さらに、カグヤ先輩本人が動かないことで私を追いかける戦力とミディアックス側の拠点防衛に割く戦力を分散させて、結果的に私とリリアちゃんが合流すれば北の拠点の防衛は勝てるであろう戦力しか追ってきていない。

 

さらに、さらに。カグヤ先輩の本隊と私の別動隊が合流すればミディアックスの拠点をもう1つ落とせるかもしれない。

 

 

「……今後カグヤ先輩には逆らわないようにしよ」

 

 

とにかく、味方になったら星織カグヤさんほど心強い先輩はいない。

 

 

そんな先輩のお役に立つためにも、しっかり作戦を遂行しなければ。
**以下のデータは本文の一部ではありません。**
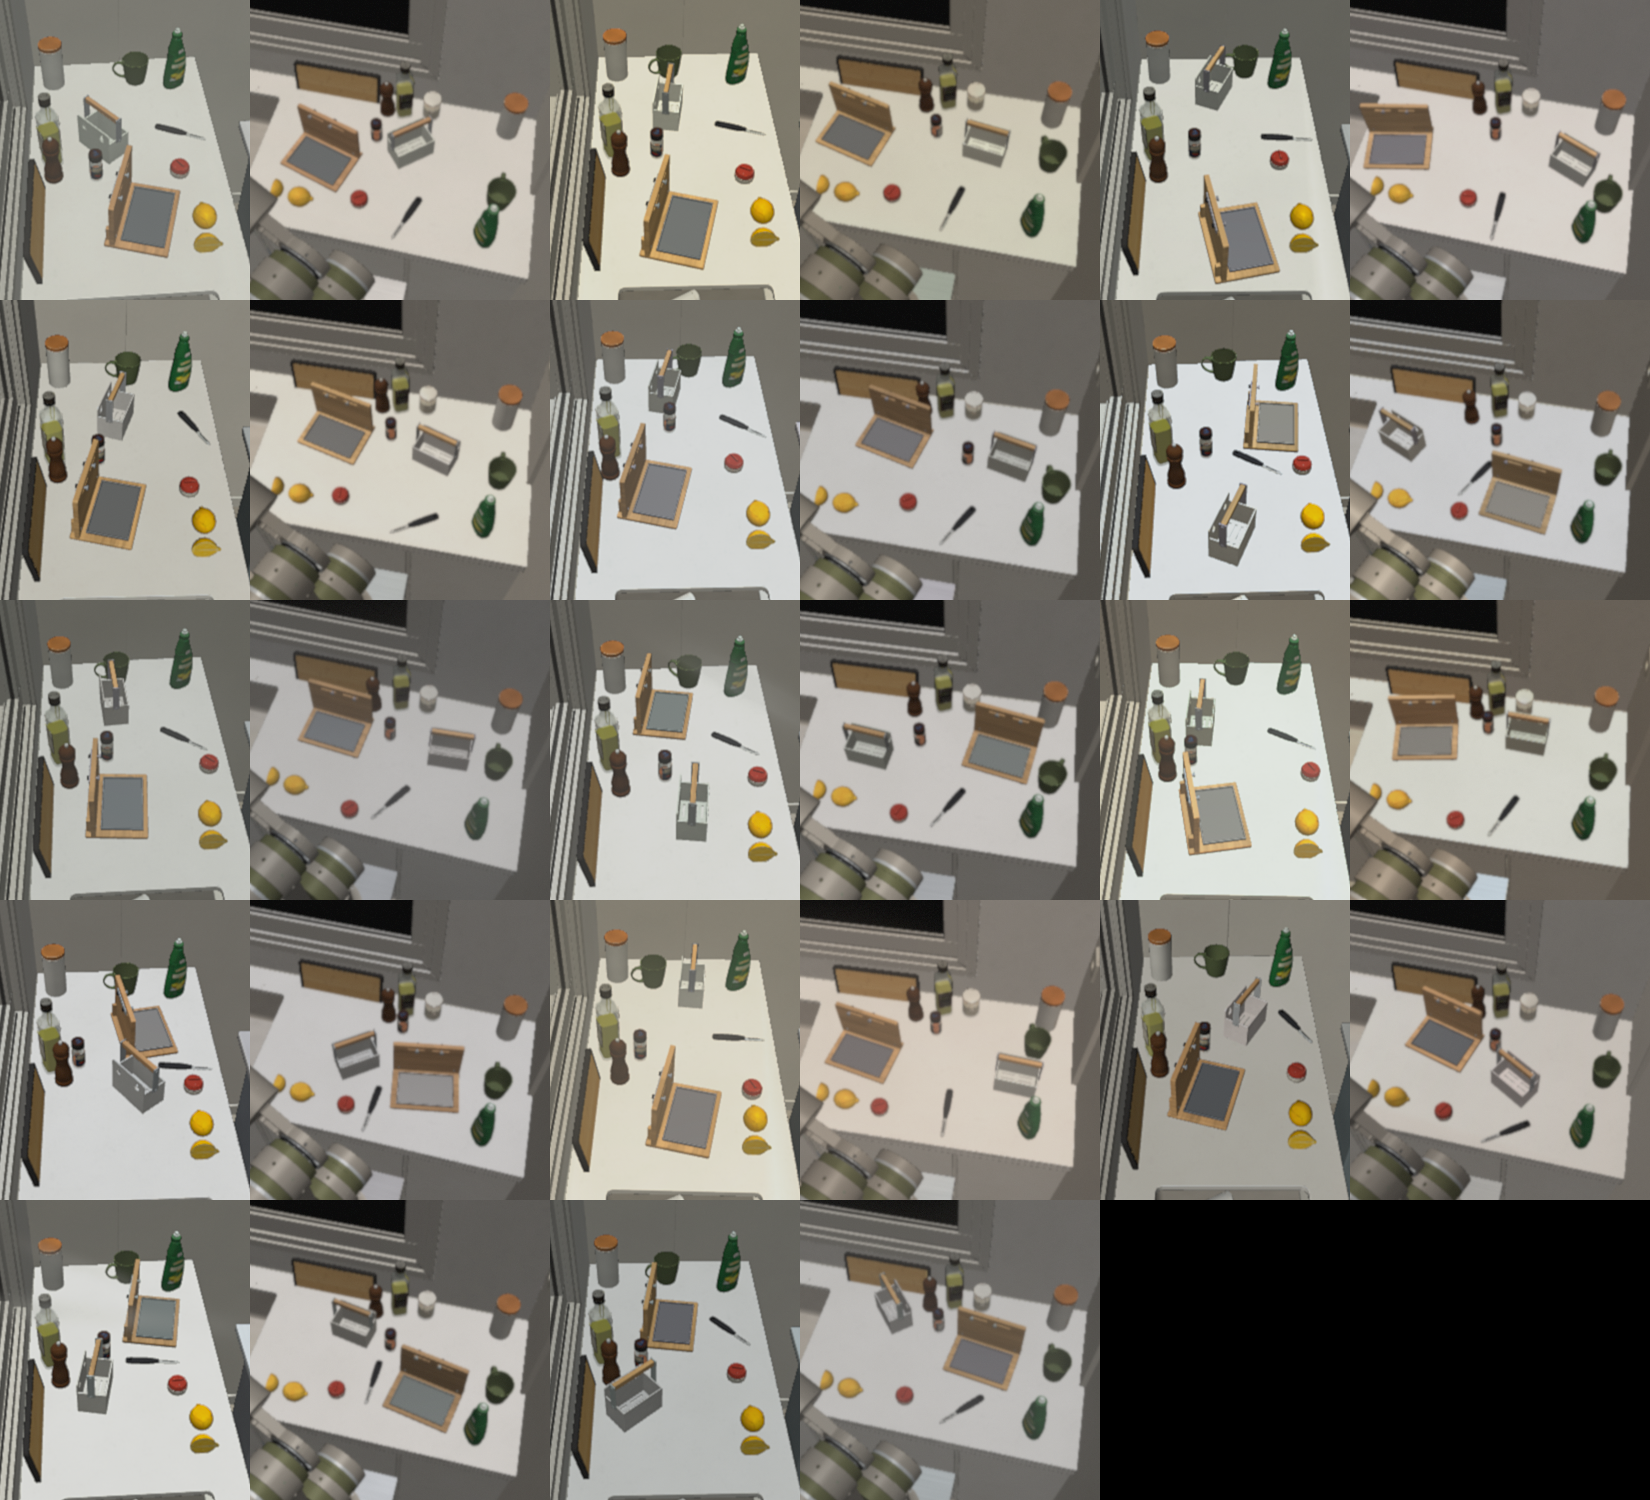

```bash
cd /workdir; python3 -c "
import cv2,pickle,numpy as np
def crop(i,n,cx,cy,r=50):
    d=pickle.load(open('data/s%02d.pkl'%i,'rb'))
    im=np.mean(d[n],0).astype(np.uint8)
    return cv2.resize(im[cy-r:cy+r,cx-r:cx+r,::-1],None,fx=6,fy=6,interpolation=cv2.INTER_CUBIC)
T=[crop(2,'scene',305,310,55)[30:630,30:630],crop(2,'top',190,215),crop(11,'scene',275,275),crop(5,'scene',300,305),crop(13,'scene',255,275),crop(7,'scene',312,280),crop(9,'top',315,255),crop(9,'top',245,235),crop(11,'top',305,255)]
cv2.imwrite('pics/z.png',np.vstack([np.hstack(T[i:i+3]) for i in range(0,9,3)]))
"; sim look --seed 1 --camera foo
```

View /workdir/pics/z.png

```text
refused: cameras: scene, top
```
まずは、私の拠点に残ってくれている視聴者さん達にカグヤさんと合流して貰わないといけない。そのためには、私以外に視聴者さん達、もとい東雲マリア別動隊の統率をしてもらわないといけない訳で……

 

 

「と、いうことでAsariママ、別動隊の先導をお願いしまーす」

 

 

私は今回のゲームに参加している明里さんに声を掛ける。

 

別動隊を動かすことが決まった段階で明里さん、ことAsariママには別動隊の指揮をお願いしていた。Asariママであればモデレーターだし、コメント投稿もできるしで色々と動きやすいし、私の視聴者さん、特にメンバーシップに入っている人達でAsariママを知らない人はいない。コメント欄が見れないからAsariママや別動隊の視聴者さん達の反応は分からないけど、きっと大丈夫。だって、明里さん、めっちゃこのゲームの練習してたし。